Shivani Vaghela provides strategic advice to bidding teams at Deloitte in the UK

Mon Dec 19 2016

BusinessBecause
When Shivani Vaghela worked for Jacobs Engineering back in 2009, she was often the only woman in the room. Only ten percent of her senior female colleagues were women.

She felt stuck in her position, and decided to diversify with a part-time MBA at Aston Business School in the UK. Over the next three years, she was promoted twice and landed a new job in finance at British outsourcing firm Serco.

In 2014, she was headhunted by Deloitte. And today, she's an audit bid advisor for the firm in the UK, working with teams of anything from 10 to 90 people.

Would she be where she is today without the Aston MBA? “No.”

What does Deloitte look for in its MBA job applicants?

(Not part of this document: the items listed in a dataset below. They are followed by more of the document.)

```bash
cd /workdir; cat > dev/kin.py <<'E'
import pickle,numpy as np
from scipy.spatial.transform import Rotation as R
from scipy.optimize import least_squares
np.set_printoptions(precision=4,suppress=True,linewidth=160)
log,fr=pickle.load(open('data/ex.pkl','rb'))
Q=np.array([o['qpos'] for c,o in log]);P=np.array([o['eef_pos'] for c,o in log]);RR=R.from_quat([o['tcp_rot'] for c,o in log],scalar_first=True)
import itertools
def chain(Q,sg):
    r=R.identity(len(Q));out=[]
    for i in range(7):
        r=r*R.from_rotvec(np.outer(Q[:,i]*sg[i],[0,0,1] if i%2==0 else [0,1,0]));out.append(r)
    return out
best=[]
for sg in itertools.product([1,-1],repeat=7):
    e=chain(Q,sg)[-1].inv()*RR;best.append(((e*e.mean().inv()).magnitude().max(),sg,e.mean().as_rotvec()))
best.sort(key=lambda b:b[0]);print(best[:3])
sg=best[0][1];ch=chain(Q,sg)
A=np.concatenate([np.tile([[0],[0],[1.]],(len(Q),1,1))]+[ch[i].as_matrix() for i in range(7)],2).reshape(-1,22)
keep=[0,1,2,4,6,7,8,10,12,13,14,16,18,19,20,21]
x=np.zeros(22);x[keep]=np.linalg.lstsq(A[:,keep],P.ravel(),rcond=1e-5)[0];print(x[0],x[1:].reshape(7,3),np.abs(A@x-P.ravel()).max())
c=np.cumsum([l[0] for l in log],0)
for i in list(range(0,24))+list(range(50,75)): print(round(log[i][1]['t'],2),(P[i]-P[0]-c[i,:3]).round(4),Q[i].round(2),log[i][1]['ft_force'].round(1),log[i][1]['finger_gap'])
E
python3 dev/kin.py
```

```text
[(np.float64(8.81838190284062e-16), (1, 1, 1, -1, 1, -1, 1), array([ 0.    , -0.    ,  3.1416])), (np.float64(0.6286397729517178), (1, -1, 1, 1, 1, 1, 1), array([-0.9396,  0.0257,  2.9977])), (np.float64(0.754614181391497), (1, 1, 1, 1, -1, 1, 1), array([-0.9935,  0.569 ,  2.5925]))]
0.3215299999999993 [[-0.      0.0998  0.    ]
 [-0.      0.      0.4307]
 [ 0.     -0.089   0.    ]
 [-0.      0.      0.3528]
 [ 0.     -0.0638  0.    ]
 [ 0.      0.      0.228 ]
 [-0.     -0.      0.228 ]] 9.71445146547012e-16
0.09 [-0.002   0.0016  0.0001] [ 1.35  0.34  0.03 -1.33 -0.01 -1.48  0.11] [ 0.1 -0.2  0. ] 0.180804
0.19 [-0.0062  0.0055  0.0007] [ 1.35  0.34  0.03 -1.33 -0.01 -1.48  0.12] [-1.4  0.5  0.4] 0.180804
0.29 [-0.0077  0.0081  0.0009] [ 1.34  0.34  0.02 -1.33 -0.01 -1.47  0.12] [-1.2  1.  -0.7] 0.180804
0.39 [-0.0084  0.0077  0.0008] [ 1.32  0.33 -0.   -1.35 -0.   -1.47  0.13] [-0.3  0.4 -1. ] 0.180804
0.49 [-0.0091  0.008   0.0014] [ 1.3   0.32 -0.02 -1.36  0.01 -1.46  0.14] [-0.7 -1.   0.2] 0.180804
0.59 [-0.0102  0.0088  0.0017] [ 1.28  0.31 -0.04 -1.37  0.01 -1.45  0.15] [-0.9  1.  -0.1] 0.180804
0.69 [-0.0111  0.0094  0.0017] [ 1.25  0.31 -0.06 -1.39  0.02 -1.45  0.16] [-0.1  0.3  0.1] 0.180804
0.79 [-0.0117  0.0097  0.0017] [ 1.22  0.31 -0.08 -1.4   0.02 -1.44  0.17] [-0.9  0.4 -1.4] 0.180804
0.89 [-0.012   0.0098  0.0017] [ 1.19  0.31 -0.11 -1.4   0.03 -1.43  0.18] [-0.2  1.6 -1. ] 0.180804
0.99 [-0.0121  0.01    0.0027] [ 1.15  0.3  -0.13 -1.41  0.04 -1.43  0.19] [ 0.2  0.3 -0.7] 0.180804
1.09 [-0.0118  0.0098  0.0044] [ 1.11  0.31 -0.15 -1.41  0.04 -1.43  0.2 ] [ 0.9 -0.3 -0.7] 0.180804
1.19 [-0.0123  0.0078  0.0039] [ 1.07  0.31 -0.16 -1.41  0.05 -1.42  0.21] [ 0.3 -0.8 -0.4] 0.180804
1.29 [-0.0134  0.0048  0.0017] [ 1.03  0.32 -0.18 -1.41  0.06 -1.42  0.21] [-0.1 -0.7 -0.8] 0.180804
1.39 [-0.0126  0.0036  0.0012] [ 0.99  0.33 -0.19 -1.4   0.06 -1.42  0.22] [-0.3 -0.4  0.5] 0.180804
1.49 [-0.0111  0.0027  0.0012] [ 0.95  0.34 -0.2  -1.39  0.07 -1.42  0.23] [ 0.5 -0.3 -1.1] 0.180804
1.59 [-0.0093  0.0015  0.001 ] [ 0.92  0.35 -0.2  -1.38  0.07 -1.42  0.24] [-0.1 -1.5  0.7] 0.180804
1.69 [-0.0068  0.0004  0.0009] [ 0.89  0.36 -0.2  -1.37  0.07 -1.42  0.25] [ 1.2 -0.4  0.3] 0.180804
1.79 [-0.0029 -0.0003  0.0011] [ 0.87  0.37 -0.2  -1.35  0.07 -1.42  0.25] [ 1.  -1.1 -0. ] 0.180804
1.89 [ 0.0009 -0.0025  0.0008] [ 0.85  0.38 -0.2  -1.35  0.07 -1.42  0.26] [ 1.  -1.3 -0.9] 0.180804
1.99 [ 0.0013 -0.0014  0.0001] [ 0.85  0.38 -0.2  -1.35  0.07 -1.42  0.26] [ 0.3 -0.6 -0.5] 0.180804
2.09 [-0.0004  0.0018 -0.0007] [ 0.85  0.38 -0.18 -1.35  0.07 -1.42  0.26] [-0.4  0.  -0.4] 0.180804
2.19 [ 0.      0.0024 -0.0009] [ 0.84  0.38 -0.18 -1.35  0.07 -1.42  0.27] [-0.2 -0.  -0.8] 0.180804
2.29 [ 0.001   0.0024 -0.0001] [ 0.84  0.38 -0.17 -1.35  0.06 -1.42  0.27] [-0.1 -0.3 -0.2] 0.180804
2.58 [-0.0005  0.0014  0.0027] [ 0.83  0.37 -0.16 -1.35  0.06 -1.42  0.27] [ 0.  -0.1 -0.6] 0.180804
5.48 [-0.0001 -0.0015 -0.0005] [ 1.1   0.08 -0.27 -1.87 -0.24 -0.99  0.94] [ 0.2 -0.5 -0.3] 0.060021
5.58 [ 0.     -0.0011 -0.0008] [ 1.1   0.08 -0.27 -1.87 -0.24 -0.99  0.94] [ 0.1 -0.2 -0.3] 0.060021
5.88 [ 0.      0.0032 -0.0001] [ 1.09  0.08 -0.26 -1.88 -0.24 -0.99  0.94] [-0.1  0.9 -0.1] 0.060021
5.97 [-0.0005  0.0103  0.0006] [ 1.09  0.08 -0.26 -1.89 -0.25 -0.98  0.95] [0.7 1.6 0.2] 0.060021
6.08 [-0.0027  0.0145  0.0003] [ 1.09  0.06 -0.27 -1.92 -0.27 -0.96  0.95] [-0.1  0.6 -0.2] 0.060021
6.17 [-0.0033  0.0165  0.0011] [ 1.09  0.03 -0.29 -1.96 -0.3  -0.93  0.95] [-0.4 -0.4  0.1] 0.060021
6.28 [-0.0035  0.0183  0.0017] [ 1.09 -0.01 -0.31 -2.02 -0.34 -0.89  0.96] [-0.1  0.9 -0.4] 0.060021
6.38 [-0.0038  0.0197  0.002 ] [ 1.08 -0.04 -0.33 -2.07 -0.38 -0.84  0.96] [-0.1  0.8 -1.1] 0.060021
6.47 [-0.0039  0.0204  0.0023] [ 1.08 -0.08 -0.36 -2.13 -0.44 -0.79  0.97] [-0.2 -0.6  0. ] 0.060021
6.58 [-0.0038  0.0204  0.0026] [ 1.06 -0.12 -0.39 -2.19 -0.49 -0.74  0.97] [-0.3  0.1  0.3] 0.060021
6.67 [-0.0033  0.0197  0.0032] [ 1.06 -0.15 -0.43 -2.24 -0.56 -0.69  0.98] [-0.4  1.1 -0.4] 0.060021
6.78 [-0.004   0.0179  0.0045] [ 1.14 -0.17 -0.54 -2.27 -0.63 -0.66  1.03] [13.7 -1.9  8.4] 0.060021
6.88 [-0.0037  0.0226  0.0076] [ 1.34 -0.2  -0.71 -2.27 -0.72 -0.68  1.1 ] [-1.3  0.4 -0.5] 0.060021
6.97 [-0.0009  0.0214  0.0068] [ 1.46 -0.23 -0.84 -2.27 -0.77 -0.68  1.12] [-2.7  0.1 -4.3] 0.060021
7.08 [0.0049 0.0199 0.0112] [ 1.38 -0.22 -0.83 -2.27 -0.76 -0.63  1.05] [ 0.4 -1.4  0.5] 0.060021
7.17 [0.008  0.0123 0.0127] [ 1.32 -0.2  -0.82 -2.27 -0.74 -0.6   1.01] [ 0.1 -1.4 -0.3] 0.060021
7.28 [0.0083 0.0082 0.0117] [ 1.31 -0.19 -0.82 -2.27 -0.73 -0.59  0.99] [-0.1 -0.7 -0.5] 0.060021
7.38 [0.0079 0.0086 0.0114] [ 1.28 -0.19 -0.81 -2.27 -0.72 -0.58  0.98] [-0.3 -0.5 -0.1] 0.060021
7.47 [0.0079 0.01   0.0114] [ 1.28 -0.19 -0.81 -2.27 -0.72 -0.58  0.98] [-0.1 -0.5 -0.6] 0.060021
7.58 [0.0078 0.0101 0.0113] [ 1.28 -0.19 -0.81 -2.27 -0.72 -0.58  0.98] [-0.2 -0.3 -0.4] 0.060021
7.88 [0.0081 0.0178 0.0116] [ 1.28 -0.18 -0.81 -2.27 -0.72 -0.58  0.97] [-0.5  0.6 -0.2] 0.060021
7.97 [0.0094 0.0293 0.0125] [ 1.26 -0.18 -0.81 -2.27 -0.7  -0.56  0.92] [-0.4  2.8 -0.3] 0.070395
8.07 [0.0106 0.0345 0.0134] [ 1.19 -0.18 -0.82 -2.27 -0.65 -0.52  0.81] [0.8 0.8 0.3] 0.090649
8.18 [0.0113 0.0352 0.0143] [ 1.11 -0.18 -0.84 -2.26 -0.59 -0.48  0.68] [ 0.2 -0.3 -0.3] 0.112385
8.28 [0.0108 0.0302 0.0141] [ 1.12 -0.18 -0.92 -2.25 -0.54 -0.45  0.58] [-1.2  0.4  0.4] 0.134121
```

The work environment at Deloitte is extremely attractive. It’s very diverse and flexible. It requires self-starters who are bright and have a high level of emotional intelligence. We hire people who get on with people.

How are you applying your learnings in your current role at Deloitte?

The core for me is the strategic thinking. In my role, the elements of my MBA electives in strategy and international business have had quite an impact in forcing me to think outside the box.

For example, if you're doing a financial audit for a large client, you need to think about what their market will look like in the future, what makes them work and their ongoing environment. You need to change and adjust to offer the best possible information.

Plus, an MBA teaches you what good leadership looks like.  It gives you the ability to recognize good leaders in a room and bring them to the forefront.

Why did you decide to pursue an MBA at Aston?

I was working in quite a male-orientated, engineering environment at the time and I was unsure of what progression and career development looked like, not being an engineer myself.  I wanted to strengthen my credentials in the environment that I was in, and wanted a new challenge and something that was going to give me more transferable options in terms of my future career.

Because I was working full time and self-funded the MBA, Aston was the one school that offered me the flexibility that I needed. I could pause the course if I needed to. And I could actually attend my classes live online from home. Aston was already using the kind of advanced technology that a lot of schools only caught up with later.

How have you profited from your MBA experience?

Business confidence is the biggest thing. Aston is quite a practical school. They teach you things about the real-world. And on a part-time course, you get other people who are living and breathing real-life examples of the workplace. They bring that into the room. And you can help your classmates with real-life projects and issues.

So the MBA gave me the confidence to take business knowledge into a completely different environment. It’s opened my mind and it’s given me the ability to challenge and question things in a really constructive way.

I got promoted twice during the MBA. Then I moved to Serco, and the MBA was the driver of that. Now, I’m in a strategic role which is exceptionally different to where I was when I started the MBA.

How was your experience as a woman working in engineering?

Very challenging! Comparing teams I’ve worked with from different environments, quite often there’s more of a fight that women have to put themselves through to showcase their best abilities.

The MBA is definitely a good confidence builder for women. Having an MBA was something different in an engineering environment, which brings the much needed diversity to a place where credentials are often at the forefront.

What is the future for women in business?

I think more women will move into more senior roles in the future. Women are thinking differently about what they can do with their lives. There are a lot more female graduates coming out of university who want to be in leadership positions but also want the ability to live fulfilled lives. 

Today’s women are generally more empowered to make a decisions of the type of career in business they want.  We have the facilities to work from anywhere, which means we can have more work-life integration.